It's very different traveling on your own.  For the past ten years, that's how I've done the majority of my traveling - Minneapolis, to Germany, to England, to Costa Rica.  I've been blessed with good friends to travel with in most of these countries, but I am excited about STARTING a journey with a friend.

Remember, it's a grand adventure.  Live it with all your heart!  

postscript:  Pictures will definitely follow.  

Saturday, October 08, 2011

Once Again

Once again it's been way too long since I've blogged here.  We've been back in school for about two months, and have our first report cards coming up.  I have a presentation to parents about the changes we've been making to the theatre program the next week, and we're one month from performance and have had a total of one rehearsal.  Yeah.  It's been a "great" start.

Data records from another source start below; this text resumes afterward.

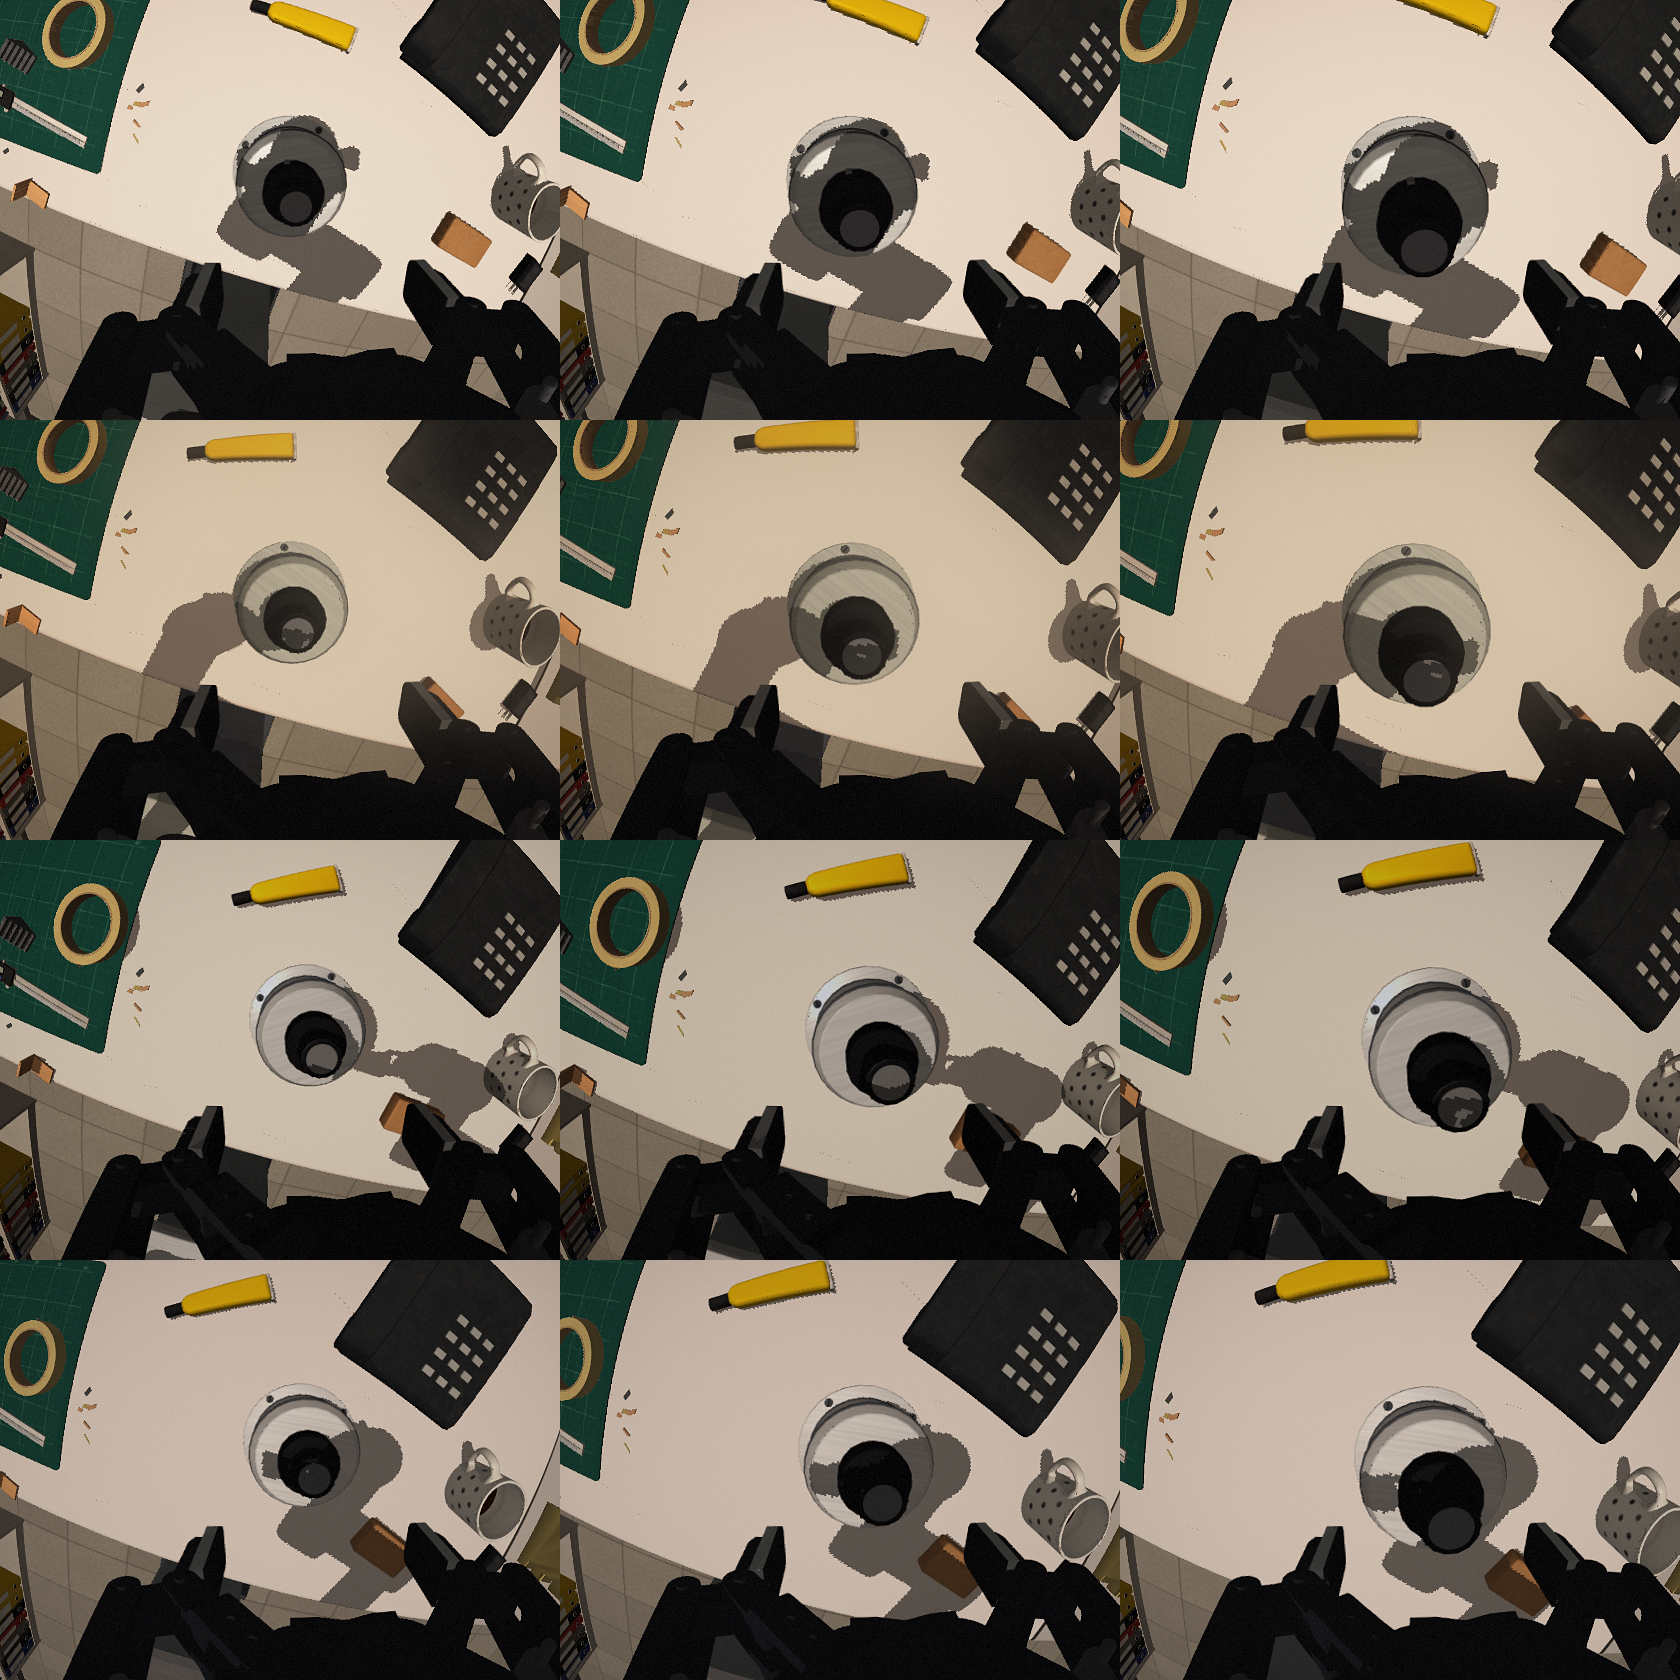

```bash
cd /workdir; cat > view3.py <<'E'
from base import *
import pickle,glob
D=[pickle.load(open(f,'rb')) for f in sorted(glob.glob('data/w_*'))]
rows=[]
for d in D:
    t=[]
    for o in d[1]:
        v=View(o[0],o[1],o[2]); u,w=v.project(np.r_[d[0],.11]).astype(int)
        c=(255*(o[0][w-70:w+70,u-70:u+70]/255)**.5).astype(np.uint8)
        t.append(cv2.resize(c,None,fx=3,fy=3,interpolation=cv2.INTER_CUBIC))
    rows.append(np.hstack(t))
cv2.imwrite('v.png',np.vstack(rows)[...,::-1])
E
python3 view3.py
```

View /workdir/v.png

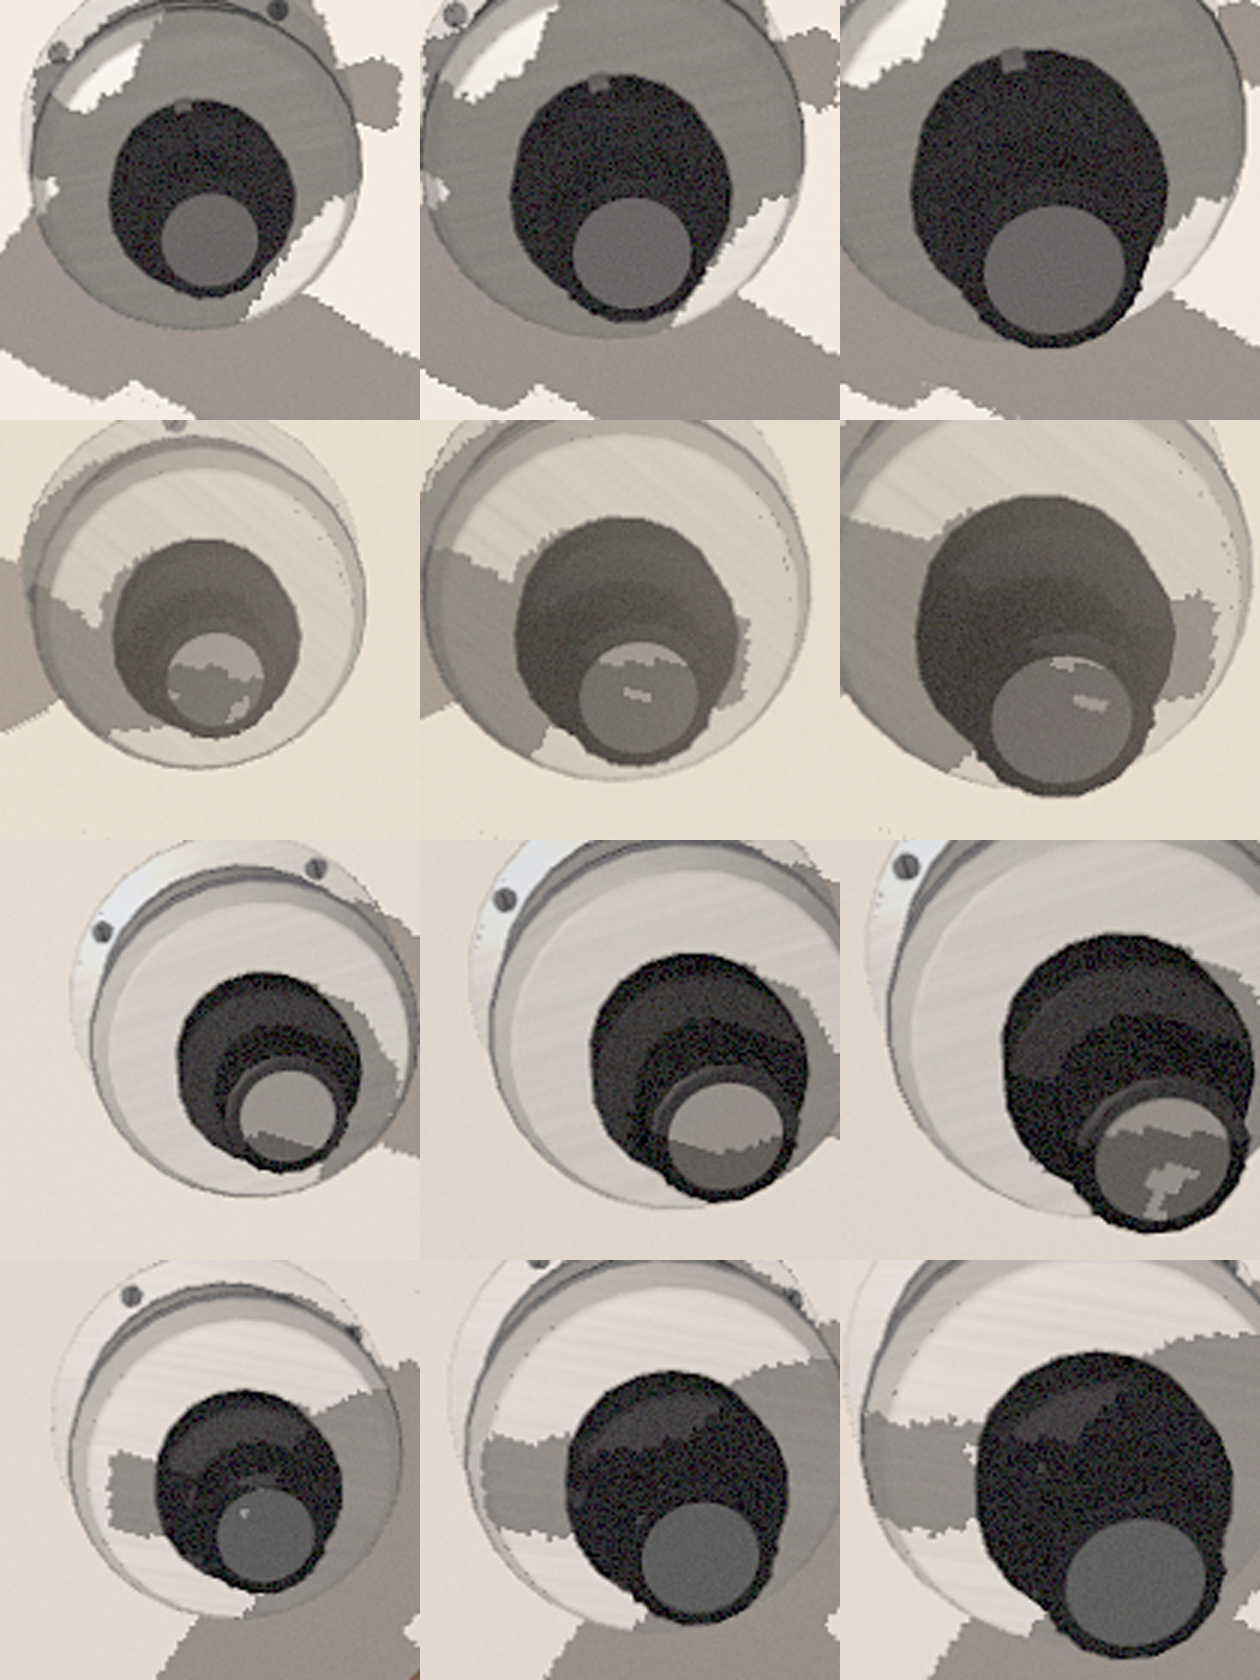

The one thing I'm most looking forward to is heading to Bocas del Toros, Panama next weekend.  A friend and I are leaving early Saturday, and returning Tuesday.  It will be a short trip, but I hope worth it.  Jessica has to renew her visa, and I need out of here for awhile.  I consider the trip my birthday present and Canadian Thanksgiving all in one.  I hope to have some cool photos up here soon after!

On another note, I had the opportunity to be the wedding photographer for a friend of a friend's wedding.  I think some of the shots turned out decently.  Here's a link to the preview album.  While you're at the smugmug site, check out the other photos there too! Feel free to comment and share!
http://everythingblue.smugmug.com/Weddings/Zuniga-Ortiz-Wedding-Preview

Hope you enjoy!

Thursday, May 05, 2011

Soda Crackers and Gingerale

I have completely confused my kitten.  You see, I've been home now, during the week, for two days.  Why?  Because I've caught the *infamous "stomach virus" that doesn't let anything stay anywhere near my stomach.  It's so much fun.  Not.  I'm on the mend, and just waiting for the pouring rain to stop so I can run (ok, walk slowly) up to the corner store to buy some Canada Dry and soda crackers.  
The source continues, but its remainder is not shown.